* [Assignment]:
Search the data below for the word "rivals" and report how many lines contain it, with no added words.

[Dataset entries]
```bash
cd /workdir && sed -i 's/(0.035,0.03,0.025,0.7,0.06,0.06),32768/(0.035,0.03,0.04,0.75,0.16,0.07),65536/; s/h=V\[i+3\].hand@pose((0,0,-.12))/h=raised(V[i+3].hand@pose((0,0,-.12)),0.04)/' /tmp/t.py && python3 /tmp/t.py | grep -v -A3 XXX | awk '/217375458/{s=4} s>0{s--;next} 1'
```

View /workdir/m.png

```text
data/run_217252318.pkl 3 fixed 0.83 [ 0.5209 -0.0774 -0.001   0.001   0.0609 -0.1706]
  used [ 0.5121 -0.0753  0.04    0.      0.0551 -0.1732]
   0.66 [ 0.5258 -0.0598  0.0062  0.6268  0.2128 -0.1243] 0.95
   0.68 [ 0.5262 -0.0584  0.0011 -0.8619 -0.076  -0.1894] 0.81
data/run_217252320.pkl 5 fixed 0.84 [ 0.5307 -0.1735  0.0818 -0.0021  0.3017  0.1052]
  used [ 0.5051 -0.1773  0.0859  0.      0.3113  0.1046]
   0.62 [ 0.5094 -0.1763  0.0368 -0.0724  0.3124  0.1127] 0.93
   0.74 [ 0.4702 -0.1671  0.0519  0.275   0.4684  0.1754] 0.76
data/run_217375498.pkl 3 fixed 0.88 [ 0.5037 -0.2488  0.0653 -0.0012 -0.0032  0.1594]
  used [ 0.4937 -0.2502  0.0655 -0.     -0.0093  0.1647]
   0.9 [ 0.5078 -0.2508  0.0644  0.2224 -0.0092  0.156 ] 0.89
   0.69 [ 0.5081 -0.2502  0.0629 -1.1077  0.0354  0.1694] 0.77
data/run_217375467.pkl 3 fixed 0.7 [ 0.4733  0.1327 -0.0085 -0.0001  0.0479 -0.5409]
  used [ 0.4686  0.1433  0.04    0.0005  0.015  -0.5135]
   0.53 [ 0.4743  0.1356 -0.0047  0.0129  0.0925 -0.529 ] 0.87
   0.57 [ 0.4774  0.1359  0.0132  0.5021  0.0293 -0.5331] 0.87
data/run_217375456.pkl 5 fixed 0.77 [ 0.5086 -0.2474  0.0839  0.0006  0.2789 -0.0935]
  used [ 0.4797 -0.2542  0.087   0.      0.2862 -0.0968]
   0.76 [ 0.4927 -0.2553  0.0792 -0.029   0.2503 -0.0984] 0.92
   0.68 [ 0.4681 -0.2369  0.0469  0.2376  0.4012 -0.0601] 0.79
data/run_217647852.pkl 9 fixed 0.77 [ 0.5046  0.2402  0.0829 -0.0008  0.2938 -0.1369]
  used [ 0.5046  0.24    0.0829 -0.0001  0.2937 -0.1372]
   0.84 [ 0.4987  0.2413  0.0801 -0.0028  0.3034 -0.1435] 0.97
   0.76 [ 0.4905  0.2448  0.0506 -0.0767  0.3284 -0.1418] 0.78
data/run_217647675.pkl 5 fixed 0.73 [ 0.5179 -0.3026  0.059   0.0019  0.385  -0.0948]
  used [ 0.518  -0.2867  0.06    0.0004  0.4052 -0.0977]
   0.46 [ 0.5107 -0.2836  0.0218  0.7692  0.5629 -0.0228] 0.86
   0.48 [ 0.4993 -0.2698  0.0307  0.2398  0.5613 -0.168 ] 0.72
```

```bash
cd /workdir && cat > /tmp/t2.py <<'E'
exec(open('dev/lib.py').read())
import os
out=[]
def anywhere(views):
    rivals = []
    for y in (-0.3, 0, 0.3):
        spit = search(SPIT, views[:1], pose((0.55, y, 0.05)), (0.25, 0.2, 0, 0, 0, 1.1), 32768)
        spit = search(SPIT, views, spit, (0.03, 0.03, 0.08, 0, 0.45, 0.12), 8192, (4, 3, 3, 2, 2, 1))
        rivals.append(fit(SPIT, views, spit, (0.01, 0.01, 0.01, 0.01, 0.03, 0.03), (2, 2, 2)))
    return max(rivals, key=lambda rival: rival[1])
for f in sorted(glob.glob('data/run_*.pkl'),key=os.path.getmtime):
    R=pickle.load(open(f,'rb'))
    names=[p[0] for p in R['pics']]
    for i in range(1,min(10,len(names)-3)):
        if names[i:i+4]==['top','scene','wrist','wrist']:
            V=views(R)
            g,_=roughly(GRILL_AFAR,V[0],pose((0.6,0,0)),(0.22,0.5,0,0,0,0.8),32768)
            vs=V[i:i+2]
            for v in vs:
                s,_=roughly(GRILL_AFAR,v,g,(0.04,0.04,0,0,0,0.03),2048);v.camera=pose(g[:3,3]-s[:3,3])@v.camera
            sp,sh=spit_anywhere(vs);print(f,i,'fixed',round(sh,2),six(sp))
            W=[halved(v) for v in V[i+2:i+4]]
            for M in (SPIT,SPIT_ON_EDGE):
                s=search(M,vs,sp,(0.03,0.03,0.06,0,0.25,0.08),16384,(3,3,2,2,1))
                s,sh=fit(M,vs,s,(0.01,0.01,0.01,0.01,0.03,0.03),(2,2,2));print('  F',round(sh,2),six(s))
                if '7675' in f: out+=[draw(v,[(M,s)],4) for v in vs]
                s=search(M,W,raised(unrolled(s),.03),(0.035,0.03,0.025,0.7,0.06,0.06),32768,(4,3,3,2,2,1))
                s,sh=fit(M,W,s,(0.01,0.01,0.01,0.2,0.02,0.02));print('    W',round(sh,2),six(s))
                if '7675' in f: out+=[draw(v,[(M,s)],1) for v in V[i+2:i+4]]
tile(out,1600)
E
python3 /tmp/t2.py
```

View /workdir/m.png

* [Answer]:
3